Perolehan sertifikat ISO 9001 ini tentu tidak terlepas dari kerja keras Ahdar selama dia memimpin balai diklat ini. Berbagai pembenahan dan perbaikan system, pola maupun sarana prasarana dib alai diklat ini, membua lembaga pelatihan ini eksistensinya semakin diakui. Bahkan belakangan sudah ada wacana untuk menjadikan balai diklat ini seagai Badan Usaha Layanan Daerah (BLUD) karena selama ini dinilai mempu mengembangkan kemandiriannya.
Selain fokus pada tuganya melakukan pengembangan dan peningkatan kualitas SDM pertanian di provinsi Aceh, Ahdar juga sering membuat terobosan-terobosan baru di lingkungan tempat tugasnya. Pembangunan berbagai instalasi pertanian pendukung aktifitas balai diklat ini seperti instalasi hidroponik, instalasi biogas, taman agro dan instalasi pengolahan pupuk organic, adalah beberapa contoh dari terobosan yang dilakukan oleh Ahdar di komplek balai diklat pertanian ini. Dengan adanya berbagai instalasi pendukung seperti ini, Balai Diklat Pertanian Aceh, kemudian bukan hanya menjadi tempat pelatihan bagi petani, tapi juga menjadi tempat penelitian dan obyek studi banding bagi kalangan mahasiswa dari berbagai perguruan tinggi dia Aceh maupun luar Aceh.

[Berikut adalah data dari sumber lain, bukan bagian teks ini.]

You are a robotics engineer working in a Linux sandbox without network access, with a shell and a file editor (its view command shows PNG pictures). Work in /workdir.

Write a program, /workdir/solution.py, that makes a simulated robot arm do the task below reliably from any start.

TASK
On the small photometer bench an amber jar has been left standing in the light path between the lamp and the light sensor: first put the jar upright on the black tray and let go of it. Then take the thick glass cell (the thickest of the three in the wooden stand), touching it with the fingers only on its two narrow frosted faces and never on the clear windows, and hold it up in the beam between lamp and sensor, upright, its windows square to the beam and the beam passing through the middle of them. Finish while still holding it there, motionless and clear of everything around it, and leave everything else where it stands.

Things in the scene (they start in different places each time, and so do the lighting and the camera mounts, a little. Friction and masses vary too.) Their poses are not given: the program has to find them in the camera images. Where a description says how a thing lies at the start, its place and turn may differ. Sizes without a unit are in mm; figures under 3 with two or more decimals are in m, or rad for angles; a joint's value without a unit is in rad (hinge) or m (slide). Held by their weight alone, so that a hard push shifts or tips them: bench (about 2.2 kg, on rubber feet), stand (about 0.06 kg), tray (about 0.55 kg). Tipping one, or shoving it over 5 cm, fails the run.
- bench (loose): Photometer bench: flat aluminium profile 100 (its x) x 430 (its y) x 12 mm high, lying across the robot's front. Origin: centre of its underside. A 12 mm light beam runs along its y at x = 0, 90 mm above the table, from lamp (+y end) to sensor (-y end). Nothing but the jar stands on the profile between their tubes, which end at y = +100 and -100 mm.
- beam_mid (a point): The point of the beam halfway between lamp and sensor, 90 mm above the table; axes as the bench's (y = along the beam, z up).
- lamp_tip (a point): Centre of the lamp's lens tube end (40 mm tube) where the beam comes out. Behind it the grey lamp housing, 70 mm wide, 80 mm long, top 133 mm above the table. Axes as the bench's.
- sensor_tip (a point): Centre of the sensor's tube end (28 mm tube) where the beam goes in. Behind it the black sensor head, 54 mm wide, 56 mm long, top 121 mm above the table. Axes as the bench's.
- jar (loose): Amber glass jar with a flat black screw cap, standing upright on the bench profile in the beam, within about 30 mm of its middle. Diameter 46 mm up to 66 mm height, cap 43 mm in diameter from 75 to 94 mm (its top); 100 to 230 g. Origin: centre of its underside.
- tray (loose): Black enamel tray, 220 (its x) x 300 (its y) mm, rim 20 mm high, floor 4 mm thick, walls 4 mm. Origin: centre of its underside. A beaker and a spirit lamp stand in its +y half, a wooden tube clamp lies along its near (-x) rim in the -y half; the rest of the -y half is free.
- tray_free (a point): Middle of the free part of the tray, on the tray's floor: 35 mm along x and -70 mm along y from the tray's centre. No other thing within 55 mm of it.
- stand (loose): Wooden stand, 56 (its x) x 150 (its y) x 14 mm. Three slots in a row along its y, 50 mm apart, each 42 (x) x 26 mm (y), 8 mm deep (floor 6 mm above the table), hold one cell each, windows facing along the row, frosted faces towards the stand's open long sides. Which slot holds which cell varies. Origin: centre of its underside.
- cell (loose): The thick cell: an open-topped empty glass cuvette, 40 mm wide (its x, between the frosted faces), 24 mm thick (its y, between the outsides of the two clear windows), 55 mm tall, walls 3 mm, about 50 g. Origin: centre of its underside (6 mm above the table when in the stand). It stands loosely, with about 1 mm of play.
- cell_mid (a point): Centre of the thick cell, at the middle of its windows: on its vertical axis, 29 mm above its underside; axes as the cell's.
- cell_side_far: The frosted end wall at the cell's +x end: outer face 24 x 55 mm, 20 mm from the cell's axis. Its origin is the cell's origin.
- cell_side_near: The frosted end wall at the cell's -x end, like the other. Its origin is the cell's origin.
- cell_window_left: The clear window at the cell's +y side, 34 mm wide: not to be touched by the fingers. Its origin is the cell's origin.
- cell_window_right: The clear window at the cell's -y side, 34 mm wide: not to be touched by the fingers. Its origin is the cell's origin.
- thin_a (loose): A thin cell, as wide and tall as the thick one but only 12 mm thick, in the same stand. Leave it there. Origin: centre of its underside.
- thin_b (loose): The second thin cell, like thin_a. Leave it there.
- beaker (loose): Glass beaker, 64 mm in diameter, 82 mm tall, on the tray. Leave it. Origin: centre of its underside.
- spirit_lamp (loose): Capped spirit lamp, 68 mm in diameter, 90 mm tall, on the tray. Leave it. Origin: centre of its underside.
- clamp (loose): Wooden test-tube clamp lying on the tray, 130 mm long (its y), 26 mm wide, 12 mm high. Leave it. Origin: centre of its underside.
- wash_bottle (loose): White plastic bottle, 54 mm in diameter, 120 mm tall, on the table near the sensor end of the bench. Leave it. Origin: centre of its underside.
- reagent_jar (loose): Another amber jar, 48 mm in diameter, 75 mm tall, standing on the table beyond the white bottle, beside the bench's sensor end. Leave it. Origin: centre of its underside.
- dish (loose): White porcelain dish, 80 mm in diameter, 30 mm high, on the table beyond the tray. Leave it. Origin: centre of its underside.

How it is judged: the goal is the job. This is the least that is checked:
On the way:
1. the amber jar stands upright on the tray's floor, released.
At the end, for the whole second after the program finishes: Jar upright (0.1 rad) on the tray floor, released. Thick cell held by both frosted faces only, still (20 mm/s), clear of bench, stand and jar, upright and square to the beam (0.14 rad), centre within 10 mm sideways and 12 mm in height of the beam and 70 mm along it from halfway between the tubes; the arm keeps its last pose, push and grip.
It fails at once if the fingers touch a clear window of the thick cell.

Pengembangan talas jepang Satoimo yang dalam beberapa tahun terakhir menjadi tren pengembangan sumberdaya pangan baru, juga menginspirasi Ahdar untuk menjadikan lingkungan balai diklat ini sebagai salah satu pilot project pengembangan talas jepang. Â Terobosan ini sekaligus menjadi terobosan baru di bidang diversifikasi pangan, apalagi komoditi pangan ini prospek pasar ekspornya, terutama ke Negara Jepang, sangat bagus. Selain membuat pilot project pengembangan talas jepang, Ahdar juga aktif mempromosikan produk olahan talas jepang dalam bentuk Jus Satoimo di kafe yang berdiri di komplek balai diklat ini. Kandungan collagen yang diyakini mampu menghambat penuaan kulit ini, membuat minuman berbahan dasar talas jepang ini, mulai menjadi trer dan favorit baru minuman sehat di Aceh, semua ini tidak terlepas dari peran aktif Ahdar.